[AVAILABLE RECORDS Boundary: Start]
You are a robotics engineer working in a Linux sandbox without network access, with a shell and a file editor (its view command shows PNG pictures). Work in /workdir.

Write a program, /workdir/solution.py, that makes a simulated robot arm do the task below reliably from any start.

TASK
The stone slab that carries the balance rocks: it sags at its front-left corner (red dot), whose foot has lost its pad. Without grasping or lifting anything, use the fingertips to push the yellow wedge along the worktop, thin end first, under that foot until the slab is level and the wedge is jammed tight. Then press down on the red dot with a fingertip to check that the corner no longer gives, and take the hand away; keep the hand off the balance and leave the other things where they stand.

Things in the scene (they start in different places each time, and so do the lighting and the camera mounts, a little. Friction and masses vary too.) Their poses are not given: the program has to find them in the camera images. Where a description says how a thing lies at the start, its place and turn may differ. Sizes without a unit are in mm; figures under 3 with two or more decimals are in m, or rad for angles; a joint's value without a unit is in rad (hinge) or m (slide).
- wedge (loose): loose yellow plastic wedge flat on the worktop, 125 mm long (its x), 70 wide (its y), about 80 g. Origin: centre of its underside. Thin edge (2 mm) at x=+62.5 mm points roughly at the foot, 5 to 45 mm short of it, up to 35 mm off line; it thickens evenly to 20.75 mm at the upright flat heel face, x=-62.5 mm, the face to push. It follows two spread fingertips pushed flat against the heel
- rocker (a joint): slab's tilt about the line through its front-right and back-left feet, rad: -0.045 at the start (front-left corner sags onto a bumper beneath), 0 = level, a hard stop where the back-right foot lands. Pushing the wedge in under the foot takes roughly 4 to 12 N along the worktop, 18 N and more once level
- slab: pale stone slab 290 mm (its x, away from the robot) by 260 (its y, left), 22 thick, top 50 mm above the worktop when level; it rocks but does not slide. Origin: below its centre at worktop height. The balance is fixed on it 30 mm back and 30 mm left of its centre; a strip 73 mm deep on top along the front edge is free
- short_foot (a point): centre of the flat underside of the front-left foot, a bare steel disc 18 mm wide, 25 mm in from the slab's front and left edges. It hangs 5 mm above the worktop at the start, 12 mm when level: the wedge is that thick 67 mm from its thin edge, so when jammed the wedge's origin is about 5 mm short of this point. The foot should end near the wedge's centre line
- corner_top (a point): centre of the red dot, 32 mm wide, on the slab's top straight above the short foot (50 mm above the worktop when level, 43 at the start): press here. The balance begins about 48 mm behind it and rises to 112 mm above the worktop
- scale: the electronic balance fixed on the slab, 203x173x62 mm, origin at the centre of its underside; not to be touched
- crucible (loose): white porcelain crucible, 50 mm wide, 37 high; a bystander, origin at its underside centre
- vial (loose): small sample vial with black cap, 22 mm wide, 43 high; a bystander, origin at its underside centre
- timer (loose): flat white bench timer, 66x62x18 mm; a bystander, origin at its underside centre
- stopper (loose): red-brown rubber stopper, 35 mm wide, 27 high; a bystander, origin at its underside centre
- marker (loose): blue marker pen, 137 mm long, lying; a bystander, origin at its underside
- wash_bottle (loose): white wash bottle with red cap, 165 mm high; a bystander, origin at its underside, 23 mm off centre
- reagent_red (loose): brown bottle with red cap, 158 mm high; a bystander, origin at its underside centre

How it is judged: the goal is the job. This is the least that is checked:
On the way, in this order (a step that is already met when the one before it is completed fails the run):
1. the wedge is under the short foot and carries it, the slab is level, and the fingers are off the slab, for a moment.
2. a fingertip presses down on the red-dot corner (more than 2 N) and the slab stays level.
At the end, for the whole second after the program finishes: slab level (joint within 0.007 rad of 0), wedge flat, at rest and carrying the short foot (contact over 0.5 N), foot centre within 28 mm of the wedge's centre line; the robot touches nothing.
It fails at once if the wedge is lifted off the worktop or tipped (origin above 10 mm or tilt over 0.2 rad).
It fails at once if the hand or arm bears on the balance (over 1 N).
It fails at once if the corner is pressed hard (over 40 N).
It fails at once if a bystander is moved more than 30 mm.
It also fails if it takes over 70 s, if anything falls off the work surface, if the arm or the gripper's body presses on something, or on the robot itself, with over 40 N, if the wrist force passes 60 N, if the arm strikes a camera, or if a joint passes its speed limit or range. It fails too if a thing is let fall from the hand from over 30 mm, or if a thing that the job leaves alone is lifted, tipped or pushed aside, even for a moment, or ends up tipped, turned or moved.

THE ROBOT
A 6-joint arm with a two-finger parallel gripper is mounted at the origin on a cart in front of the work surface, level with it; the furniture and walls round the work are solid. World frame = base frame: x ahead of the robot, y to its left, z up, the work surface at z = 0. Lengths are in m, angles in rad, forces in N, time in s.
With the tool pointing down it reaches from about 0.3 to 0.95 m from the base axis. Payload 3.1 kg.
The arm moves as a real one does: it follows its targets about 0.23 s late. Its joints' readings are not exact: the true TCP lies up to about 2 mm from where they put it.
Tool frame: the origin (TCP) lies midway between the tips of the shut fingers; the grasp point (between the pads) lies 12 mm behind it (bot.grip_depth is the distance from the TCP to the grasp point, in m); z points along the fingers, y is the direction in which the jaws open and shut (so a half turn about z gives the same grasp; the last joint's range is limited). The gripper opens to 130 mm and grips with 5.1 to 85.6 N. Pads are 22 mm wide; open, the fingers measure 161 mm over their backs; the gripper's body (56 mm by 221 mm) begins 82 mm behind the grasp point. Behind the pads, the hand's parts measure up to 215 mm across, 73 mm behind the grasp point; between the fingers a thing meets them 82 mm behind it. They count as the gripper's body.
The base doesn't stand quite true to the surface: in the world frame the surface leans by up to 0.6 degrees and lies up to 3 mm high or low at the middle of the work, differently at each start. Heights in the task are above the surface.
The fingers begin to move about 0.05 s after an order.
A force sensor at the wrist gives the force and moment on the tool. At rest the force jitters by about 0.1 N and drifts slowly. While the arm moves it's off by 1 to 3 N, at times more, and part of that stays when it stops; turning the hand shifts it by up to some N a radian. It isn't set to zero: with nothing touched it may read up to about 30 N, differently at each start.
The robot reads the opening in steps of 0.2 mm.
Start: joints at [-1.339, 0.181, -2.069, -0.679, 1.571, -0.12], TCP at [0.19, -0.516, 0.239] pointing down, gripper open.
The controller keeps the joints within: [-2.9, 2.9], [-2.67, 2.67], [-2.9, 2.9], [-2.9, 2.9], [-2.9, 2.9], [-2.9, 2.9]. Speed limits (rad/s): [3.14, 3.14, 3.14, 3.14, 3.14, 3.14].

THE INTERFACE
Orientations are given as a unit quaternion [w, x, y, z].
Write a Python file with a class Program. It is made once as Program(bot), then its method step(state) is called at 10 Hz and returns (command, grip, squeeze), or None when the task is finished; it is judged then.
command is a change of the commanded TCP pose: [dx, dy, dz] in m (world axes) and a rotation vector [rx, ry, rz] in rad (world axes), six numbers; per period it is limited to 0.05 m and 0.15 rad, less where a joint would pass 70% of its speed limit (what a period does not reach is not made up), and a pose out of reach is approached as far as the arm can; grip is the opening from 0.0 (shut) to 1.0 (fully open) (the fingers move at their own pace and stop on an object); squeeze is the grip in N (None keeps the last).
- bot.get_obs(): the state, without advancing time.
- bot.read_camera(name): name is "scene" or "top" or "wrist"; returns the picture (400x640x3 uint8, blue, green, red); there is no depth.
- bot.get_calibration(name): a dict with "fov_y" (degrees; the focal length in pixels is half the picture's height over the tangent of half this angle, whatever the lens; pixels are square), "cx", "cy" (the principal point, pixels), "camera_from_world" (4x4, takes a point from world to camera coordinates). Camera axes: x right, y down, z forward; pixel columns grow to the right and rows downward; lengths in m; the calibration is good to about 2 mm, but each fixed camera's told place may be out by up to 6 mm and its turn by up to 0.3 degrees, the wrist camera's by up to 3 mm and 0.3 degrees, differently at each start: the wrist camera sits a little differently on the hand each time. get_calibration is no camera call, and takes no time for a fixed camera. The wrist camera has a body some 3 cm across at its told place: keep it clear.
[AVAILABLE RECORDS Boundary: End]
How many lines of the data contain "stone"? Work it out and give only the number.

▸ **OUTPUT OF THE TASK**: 2